Manoir de la Groye en vallée de Loire
Manoir de la Groye, Premier prix national VMF 2021 « rénovation contemporaine d’un jardin historique »
Restauration des jardins du Manoir de la Groye, jardin Renaissance classé MH
Maine-et-Loire, jardin laboratoire personnel
Etudes et travaux / projet réalisé / 2016-2022 / 5ha, 200.000€HT

Les Jardins du Manoir de la Groye, Saint-Saturnin-sur-Loire, par Jacqueline Raoul-Duval.
La voiture franchit la grille. S’engagea dans une allée étroite bordée de peupliers élancés, droits comme des colonnes ou des soldats de la garde, et devant lesquels poussaient à intervalles réguliers des bouquets de longues lianes souples qui ondulaient tels des éventails, ou des plumets. Le contraste des forces et des fragilités, des formes et des couleurs, du vert le plus dru au vert le plus pâle, l’ombre et la fraicheur et l’intimité de cette allée constituaient un prologue qui nous souhaitait la bienvenue de la plus délicieuse manière.
Au tournant, apparut la cour d’honneur. Inondée de soleil et vibrant de mille couleurs. Deux bâtiments en vis-à-vis. Le manoir du XVIe siècle, avec loggia et escalier incurvé, façon florentine, et les dépendances bordées, presque masquées par une large haie d’hortensias géants; leurs grosses têtes, d’un rose très vif et sûr de lui, contaient fleurette à des roses blanches épanouies qui à profusion dévalaient du toit.

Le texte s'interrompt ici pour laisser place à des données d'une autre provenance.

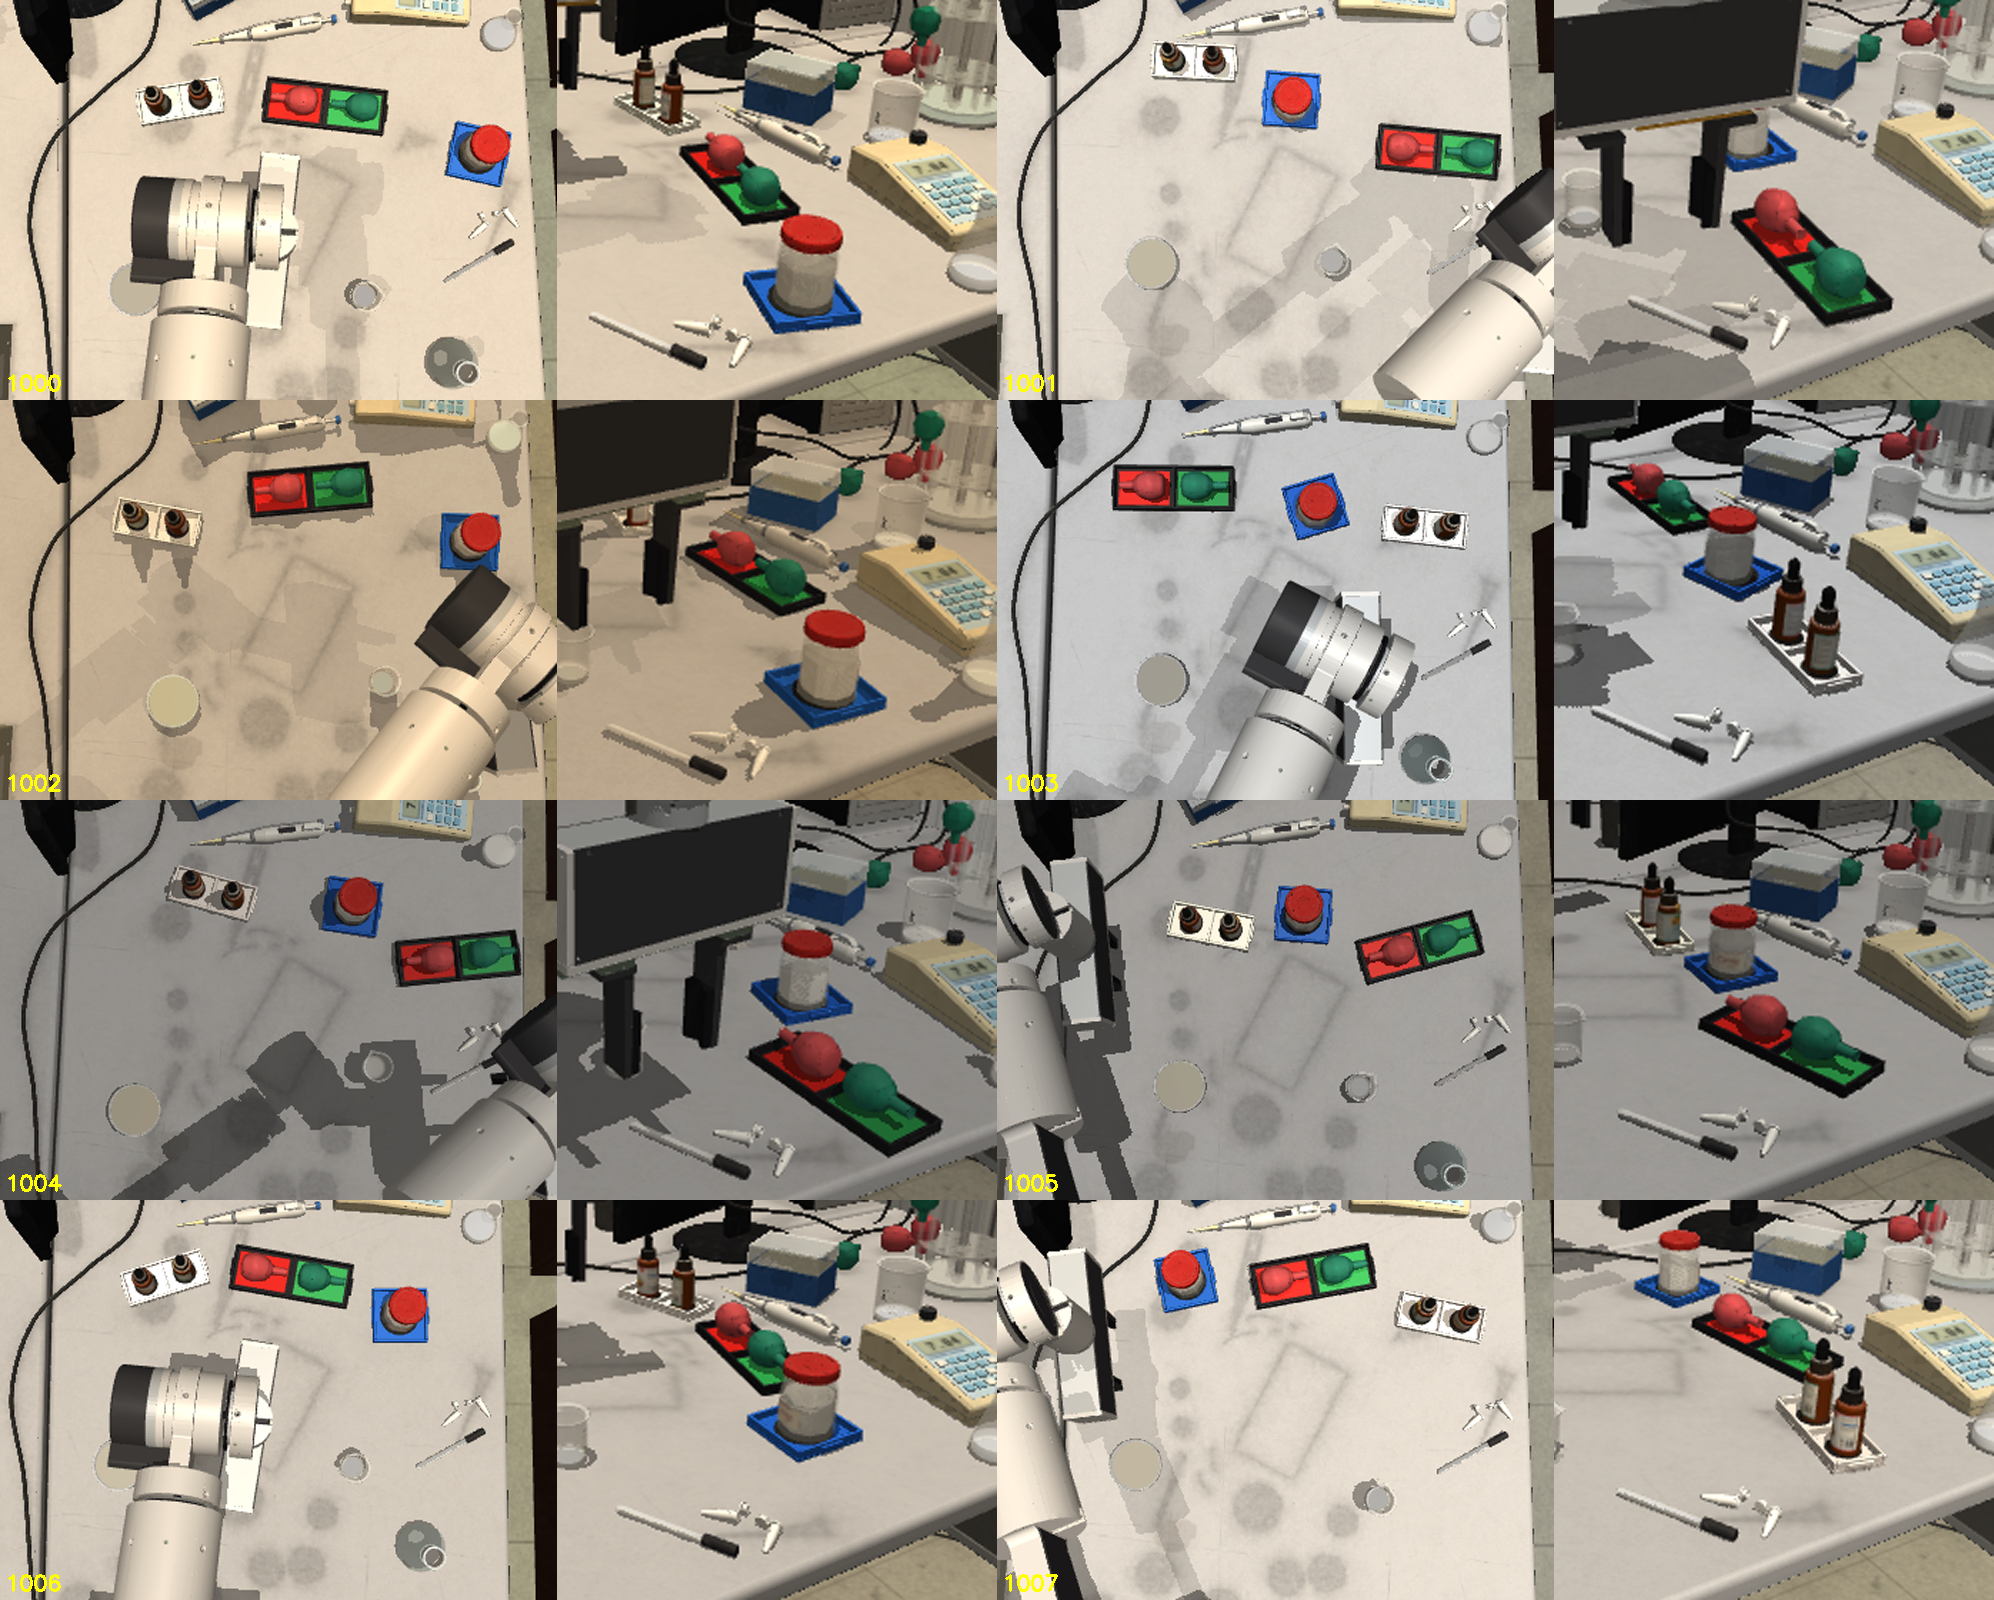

Le long mur qui nous faisait face était recouvert de deux glycines, l’une bleue de Chine, l’autre blanche du Japon. Et partout dans cette cour carrée s’élevait une multitude de pots en terre, en pierre, en métal d’où jaillissaient des plantes aquatiques, des fleurs, des couleurs, elles ajoutaient une note de fraicheur. Une ode à la joie. Sous un ciel d’été et une brise aérienne.
A gauche, quelques marches discrètes menaient à l’arboretum (je découvrais ce mot). Plusieurs mètres plus haut, c’est un tout autre décor, l’horizon s’est largement ouvert. Une colline grimpe à gauche, couronnée d’une extraordinaire et imprenable falaise végétale : des conifères en rangs très serrés, d’une verticalité et d’une hauteur surprenantes arrêtent en plein ciel la course du vent.
A droite s’étend une clairière, suivie d’une deuxième, puis d’une troisième clairière. L’œil s’égard et se régale et découvre un jardin à la française, des lignes horizontales ponctuées par des ifs taillés en boules, en cubes, en cônes. Surprise! La pergola qui longe ce jardin de géomètre surplombe d’un côté la piscine bordée d’un potager, et de l’autre, une très vaste prairie qui court jusqu’aux bords de la Loire, très en contre-bas, très loin. En fait, on chemine sur la muraille d’enceinte du manoir. Sur cette prairie qui blondit doucement, on ne sait qui, un cultivateur mystique, des Martiens? ont dessiné de grands cercles d’où partent des rayons, et ces signes mystérieux, cosmiques, nous rappellent que le monde est un village.
A l’égal de l’écrivain, du peintre ou du sculpteur, le paysagiste du manoir de La Groye, Renaud Paque, construit une œuvre qui déroule une histoire, une histoire vivante inscrite dans le temps, et en perpétuel devenir. Il construit un théâtre où naissent, grandissent, fleurissent, se marient les fleurs et les arbres venus des plus lointaines forêts de notre planète, des érables du fleuve Amour, des cèdres de l’Himalaya, des lauriers du Portugal, des copalmes d’Amérique, des parroties, des tulipiers, des sycomores et des muriers noirs, des eucalyptus et des robiniers dorés, des bouleaux, des frênes, des arbousiers et des platanes. Et il y ajoute à pleines mains nos rhododendrons et nos hydrangeas, et nos rosiers grimpants et nos clématites et nos pâquerettes. Et surtout, il crée des perspectives, des paysages aussi différents que possible, calmes, accidentés, plats, en relief, romantiques ou dépouillés, j’en ai compté huit et c’est je crois ces huit tableaux qui m’ont raconté l’histoire qu’il a lentement mûrie et qu’il continuera d’écrire et de ciseler au fil des travaux et des jours.
C’était le samedi 24 juin 2017, le ciel de l’Anjou était sereinement bleu, l’air circulait d’un bosquet à l’autre, glissait le long des pentes, se chargeait de parfums, nous fêtions les cinquante ans d’un ami artiste, esthète, breton. Et d’une essence rare.